Another major issue many Africa hands have with media coverage of the continent is the lack of journalistic ethics employed by some reporters working in the continent. Standards for the depiction and identification of victims of conflict, rape, and child abuse are frequently handled very differently from how they would be were the victims American or European. It is very common to see pictures of starving children or rape victims in the pages of Western newspapers. The most egregious example was Kristof's 2010 identification of a 9-year-old Congolese girl who had been gang-raped. The New York Times printed the girl's real name along with a facial photograph and even a video of her online. After a firestorm of controversy, Kristof blogged a response in which he promised not to do it again, but disagreed with critics who accused him of putting the child in danger by identifying her. He acknowledged, however, that printing her name violated Times policy, even though he obtained permission from a woman acting as her guardian.

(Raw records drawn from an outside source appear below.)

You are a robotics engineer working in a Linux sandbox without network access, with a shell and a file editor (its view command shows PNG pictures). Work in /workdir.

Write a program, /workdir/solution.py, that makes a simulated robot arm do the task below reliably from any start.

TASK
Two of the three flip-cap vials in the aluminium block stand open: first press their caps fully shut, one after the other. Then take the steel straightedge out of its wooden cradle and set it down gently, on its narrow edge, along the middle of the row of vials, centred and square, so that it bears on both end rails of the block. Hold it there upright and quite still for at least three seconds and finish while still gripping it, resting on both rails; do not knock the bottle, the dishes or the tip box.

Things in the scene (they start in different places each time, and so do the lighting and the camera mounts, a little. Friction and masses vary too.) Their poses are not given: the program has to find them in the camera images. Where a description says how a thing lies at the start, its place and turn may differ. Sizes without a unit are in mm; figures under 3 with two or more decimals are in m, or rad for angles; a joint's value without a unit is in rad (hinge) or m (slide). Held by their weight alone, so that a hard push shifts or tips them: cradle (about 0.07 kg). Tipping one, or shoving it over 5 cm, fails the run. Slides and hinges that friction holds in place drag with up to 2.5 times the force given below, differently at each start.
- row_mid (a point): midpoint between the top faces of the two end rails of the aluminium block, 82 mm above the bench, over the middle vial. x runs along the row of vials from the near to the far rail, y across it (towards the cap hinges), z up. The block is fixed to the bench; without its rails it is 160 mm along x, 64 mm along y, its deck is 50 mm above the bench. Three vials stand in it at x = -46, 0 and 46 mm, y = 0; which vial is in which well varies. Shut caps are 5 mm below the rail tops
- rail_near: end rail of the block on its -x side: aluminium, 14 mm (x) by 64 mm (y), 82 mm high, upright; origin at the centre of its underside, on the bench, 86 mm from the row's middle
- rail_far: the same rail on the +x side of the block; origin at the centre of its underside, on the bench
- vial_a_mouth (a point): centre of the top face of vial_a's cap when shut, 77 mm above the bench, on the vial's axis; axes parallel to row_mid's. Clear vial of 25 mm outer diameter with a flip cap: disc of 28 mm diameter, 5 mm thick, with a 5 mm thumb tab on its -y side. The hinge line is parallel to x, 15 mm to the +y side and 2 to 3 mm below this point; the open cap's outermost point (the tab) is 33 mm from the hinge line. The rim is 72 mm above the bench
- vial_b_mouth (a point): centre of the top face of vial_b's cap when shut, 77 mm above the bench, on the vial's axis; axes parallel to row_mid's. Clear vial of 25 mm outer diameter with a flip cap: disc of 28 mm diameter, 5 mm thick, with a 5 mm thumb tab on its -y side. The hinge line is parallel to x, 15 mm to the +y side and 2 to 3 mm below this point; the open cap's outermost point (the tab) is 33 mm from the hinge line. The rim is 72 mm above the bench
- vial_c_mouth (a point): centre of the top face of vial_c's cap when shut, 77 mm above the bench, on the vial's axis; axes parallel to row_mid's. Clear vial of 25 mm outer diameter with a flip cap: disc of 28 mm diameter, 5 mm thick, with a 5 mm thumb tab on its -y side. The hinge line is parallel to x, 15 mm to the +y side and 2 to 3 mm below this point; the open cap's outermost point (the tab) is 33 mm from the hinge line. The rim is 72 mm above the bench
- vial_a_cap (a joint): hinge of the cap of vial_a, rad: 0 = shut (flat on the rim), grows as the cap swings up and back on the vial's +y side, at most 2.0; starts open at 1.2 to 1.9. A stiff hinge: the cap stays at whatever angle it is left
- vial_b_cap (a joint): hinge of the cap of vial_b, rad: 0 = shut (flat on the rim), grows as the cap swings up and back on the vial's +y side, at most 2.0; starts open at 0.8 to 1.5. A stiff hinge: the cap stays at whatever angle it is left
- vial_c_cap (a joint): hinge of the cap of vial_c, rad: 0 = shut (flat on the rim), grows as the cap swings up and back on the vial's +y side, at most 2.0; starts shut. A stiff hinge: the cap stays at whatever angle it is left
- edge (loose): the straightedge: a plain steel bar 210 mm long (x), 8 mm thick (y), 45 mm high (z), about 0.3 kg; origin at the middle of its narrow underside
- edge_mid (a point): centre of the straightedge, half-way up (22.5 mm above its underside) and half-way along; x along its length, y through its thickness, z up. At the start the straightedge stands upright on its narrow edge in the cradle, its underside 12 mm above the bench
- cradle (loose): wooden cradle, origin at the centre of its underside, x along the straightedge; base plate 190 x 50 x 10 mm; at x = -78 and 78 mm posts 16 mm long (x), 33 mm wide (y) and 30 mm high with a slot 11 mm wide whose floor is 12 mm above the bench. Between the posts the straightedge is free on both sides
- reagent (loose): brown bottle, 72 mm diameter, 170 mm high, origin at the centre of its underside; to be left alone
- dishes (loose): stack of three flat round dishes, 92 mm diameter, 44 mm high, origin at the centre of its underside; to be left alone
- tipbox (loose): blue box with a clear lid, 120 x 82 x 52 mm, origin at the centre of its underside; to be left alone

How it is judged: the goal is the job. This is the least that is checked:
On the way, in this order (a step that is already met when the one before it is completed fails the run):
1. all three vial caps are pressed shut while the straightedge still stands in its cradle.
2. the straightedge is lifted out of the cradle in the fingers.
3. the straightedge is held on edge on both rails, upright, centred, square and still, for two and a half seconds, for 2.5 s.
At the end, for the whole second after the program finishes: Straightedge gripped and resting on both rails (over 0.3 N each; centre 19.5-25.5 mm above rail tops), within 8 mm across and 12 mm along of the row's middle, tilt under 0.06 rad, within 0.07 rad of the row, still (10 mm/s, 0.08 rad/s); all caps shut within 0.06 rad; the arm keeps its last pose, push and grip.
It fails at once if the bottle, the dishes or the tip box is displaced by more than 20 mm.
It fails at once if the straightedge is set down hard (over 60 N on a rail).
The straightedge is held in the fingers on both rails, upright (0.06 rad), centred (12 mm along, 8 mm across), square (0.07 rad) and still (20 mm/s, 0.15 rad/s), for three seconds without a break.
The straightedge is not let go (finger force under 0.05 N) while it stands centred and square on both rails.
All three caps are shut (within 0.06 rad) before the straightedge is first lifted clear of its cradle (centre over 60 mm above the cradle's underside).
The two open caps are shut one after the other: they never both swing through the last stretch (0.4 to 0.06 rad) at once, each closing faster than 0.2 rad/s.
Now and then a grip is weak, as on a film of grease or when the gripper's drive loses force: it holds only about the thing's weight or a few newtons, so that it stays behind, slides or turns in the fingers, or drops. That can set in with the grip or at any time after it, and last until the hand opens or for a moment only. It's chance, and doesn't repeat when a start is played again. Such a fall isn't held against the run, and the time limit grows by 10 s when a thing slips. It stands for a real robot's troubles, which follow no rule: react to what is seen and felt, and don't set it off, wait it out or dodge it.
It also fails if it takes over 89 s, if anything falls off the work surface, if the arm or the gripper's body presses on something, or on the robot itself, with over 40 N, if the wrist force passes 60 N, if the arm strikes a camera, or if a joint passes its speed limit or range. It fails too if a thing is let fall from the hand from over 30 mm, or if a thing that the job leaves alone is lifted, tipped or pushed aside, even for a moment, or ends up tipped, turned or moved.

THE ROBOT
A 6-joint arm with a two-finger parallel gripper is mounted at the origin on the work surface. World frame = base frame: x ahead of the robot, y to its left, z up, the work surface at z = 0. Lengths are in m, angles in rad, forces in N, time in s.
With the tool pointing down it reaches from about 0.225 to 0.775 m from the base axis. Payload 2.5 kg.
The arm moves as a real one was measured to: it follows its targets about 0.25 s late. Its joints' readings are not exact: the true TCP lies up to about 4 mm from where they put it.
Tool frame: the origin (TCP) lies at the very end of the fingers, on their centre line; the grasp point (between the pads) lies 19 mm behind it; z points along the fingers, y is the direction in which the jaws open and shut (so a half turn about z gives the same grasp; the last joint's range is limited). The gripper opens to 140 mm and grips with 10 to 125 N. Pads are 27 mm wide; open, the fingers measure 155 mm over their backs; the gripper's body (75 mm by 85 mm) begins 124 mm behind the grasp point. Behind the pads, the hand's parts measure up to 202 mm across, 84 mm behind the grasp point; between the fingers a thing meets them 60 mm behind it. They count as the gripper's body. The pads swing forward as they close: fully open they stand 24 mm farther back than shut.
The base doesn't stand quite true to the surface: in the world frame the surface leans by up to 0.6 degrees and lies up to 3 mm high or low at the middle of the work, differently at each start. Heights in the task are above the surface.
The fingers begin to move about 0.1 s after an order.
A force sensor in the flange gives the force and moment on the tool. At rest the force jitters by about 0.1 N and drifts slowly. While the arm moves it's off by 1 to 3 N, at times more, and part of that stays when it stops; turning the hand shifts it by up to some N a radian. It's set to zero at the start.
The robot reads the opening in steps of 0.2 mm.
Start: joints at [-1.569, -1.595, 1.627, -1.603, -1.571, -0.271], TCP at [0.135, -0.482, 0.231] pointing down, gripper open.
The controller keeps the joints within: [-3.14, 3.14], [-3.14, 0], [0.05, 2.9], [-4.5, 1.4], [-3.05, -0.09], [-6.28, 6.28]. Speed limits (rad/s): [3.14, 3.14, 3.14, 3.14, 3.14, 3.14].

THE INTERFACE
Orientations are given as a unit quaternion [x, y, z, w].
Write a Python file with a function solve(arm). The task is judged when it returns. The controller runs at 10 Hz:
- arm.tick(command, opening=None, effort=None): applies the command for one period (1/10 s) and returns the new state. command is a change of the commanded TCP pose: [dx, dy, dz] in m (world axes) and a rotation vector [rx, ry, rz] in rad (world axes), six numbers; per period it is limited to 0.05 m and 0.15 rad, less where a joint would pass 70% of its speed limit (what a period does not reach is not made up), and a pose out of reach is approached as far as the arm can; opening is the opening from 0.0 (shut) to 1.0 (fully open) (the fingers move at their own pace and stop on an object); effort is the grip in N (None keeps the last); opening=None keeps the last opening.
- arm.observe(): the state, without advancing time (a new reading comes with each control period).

It is hard to imagine a situation in which any editor would have let such a "slip" occur had the story been about a Western child-rape victim. Such a story never would -- or should -- have made it to the publication stage without changing the name to an alias, removing the photograph, or replacing it with a non-identifiable shot and noting that the Times does not print rape victims' names as a matter of policy.
It is precisely these kinds of double standards that infuriate Africa-watchers and those who care about the ethics of reporting on victims of violence. Yet such abuses are too often tolerated in the Western media when it comes to Africa. Is it because Africa is still in many Western minds the exotic "other" of movies and imagination? Or perhaps because many Western reporters still approach Africa with a mixed sense of excitement at being somewhere so "unique" and fear of the Heart of Darkness? Or is it simple ignorance about an Africa that, as Kenyan author Binyavanga Wainaina notes, is never going to look like what the West wants it to look like? I don't have a definitive answer. But I do think we can do better.